Power and thermal management are becoming more challenging than ever before in all segments of computer-based systems. While in the server domain, the cost of electricity drives the need for low-power systems, in the mobility market, we are more concerned about battery life and thermal limitations. The increasing demand for computational power in conjunction with the relatively slow improvement in cooling technology caused power and thermal control methods to become primary parts of the architecture and the design process of the Intel® Core™ Duo processor-based system.

Intel Core Duo is the first general-purpose, multi-core on die Chip Multi-Processing (CMP) processor Intel has developed for the mobile market. The core was designed to achieve two main goals: (1) maximize the performance under the thermal limitation the platform allows; and (2) improve the battery life of the system relative to previous generations of processors.

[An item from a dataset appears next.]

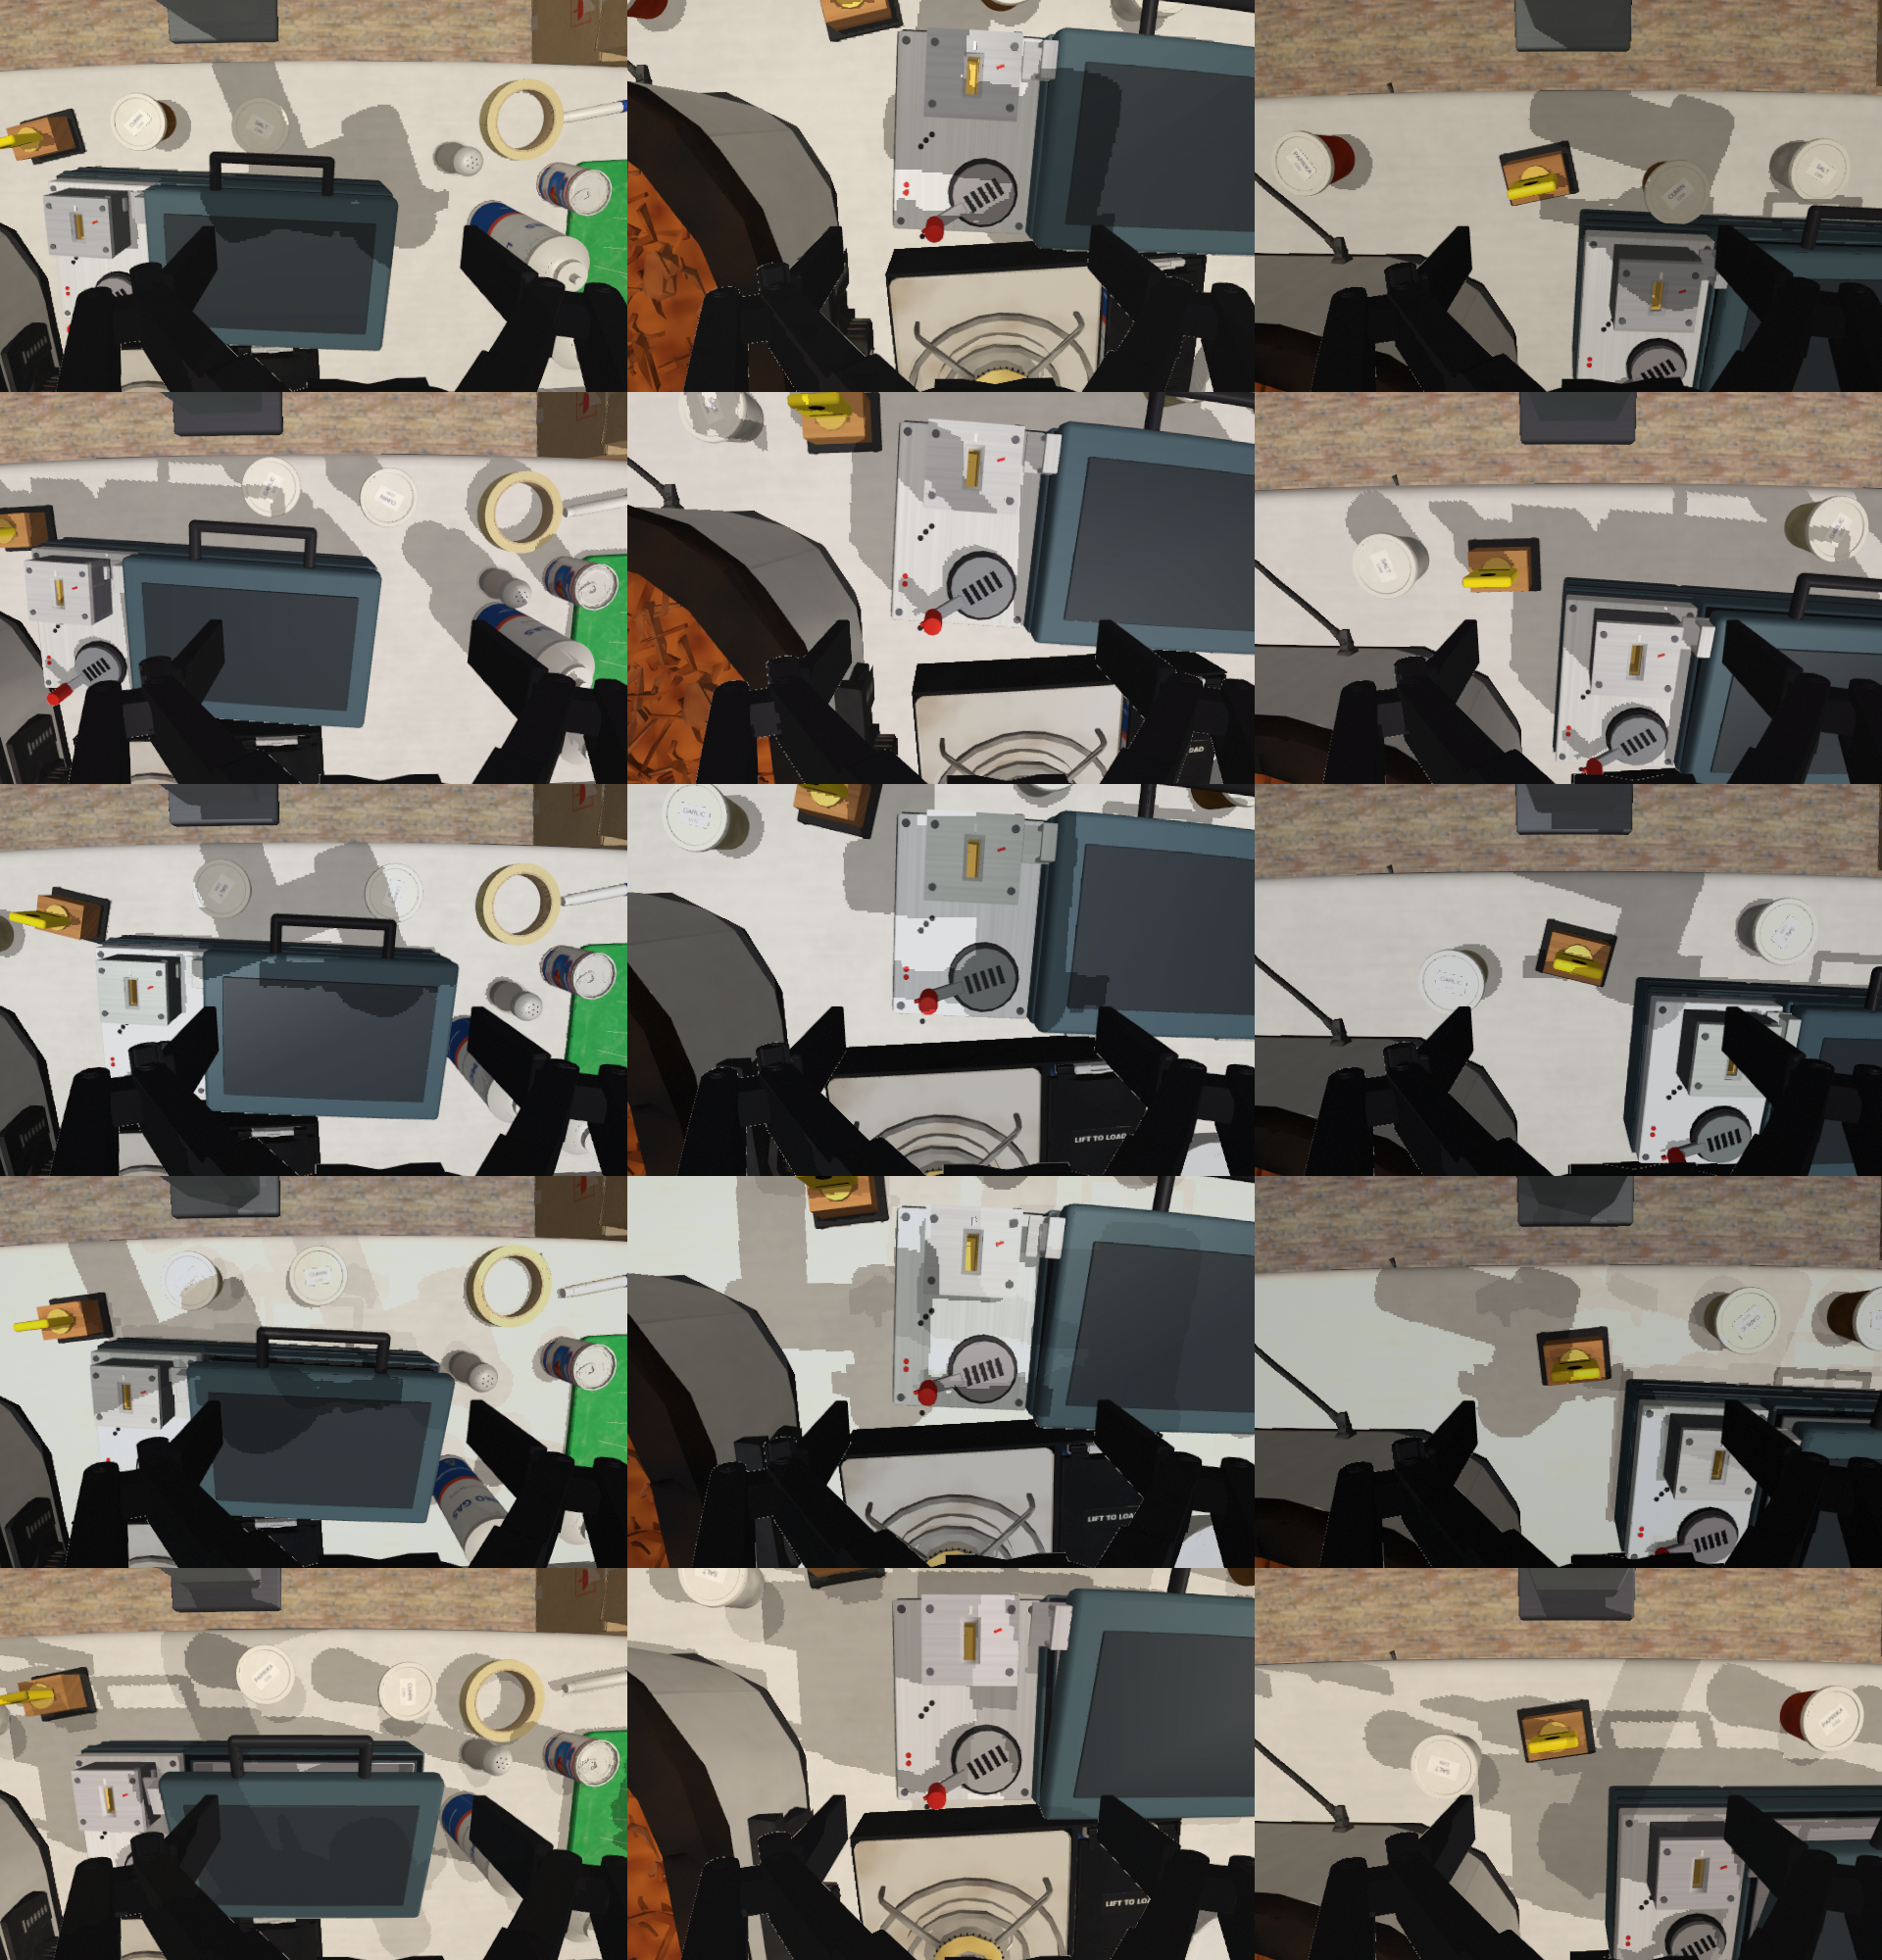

Comparing the Intel Core Duo processors with previous-generation Pentium® M processors [1] reveals that it uses newer process technology, runs faster, and uses the same-size caches, but the overall die size is increased in order to accommodate two cores. The use of new process technology, together with special design and layout optimizations, allows each core of the Intel Core Duo technology to control its dynamic power consumption. In this paper, therefore, we focus on the CMP-related aspects of this technology. Controlling the static power (leakage) was found to be a real challenge due to the fact that static power depends on the total area of the processor and on process technology. Since the overall area was increased and the new process was found to produce more leakage power, static and dynamic power management became one of the main issues when designing the system.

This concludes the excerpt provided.